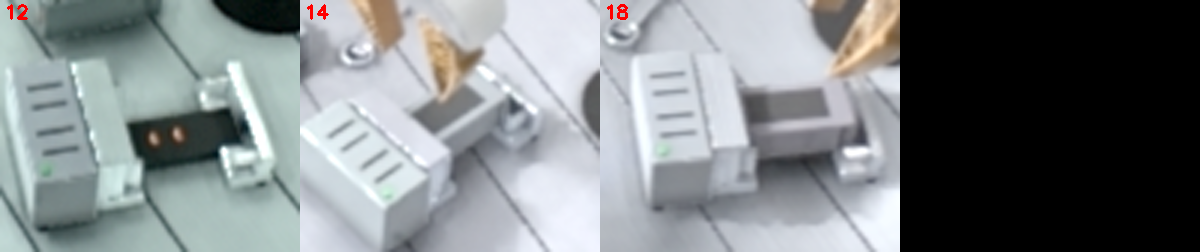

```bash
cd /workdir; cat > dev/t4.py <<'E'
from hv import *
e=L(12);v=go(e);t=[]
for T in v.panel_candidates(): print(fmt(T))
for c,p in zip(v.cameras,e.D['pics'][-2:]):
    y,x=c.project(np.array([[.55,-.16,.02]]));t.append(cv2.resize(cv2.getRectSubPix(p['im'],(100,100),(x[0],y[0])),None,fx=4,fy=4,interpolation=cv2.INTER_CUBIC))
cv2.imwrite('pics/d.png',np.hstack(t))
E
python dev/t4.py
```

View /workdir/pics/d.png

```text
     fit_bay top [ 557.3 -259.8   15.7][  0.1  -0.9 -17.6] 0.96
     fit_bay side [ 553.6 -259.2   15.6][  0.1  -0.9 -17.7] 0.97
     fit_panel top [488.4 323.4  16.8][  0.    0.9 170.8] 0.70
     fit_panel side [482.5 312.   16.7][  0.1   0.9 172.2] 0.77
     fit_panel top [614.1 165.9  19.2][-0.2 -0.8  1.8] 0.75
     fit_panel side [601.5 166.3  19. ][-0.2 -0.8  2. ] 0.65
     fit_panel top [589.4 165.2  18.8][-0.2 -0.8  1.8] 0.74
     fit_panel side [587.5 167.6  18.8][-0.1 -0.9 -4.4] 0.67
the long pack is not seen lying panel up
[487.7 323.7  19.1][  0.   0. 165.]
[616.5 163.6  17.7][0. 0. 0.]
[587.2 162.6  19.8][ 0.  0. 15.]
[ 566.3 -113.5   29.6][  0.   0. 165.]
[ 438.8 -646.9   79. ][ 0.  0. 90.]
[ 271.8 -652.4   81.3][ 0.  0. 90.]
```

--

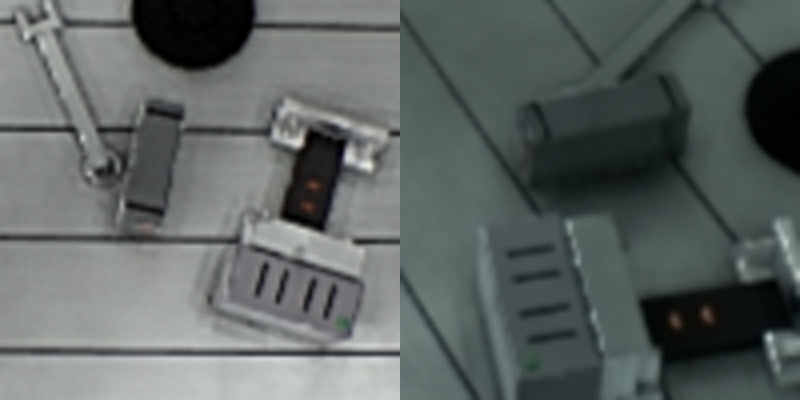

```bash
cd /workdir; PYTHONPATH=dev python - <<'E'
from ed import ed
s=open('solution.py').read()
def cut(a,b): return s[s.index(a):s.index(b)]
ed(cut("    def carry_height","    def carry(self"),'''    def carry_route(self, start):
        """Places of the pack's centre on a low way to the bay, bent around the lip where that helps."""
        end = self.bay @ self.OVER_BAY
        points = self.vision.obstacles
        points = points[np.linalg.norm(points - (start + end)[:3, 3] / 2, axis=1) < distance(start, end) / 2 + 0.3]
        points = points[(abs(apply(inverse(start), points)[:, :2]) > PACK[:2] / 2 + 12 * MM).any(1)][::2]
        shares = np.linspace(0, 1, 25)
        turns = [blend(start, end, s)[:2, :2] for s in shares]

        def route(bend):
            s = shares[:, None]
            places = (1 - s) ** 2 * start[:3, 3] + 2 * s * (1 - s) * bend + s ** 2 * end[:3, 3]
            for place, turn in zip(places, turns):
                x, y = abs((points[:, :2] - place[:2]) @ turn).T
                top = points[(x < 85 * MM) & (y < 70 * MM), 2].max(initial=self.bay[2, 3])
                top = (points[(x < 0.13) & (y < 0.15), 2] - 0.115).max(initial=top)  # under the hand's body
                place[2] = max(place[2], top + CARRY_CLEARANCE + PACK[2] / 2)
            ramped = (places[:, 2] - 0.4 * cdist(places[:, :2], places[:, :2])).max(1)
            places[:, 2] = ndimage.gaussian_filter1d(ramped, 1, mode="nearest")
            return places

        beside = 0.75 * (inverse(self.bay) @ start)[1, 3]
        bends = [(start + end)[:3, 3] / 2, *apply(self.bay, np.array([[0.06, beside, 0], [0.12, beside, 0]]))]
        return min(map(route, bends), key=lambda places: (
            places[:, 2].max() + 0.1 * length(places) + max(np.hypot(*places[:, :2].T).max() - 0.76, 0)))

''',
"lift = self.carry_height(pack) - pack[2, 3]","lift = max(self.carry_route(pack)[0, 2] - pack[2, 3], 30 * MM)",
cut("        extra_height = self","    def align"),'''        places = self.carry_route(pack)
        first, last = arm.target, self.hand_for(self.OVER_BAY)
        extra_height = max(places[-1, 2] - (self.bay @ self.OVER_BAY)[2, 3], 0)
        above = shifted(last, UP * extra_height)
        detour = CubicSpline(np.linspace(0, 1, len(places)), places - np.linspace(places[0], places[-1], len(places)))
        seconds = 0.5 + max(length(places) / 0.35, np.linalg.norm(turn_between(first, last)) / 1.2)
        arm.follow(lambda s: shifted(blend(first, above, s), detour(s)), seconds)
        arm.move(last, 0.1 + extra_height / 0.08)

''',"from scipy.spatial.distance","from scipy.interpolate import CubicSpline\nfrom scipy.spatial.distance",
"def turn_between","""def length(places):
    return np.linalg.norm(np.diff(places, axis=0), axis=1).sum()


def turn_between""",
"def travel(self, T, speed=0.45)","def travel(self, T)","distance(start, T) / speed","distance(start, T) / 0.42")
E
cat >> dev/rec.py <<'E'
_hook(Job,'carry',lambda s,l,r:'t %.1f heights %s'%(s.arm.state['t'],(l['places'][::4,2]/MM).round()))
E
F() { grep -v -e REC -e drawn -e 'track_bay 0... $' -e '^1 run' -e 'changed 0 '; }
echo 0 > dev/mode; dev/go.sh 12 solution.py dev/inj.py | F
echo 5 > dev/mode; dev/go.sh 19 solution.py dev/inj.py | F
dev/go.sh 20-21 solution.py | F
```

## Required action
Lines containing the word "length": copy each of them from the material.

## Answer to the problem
            places[:, 2].max() + 0.1 * length(places) + max(np.hypot(*places[:, :2].T).max() - 0.76, 0)))
        seconds = 0.5 + max(length(places) / 0.35, np.linalg.norm(turn_between(first, last)) / 1.2)
"def turn_between","""def length(places):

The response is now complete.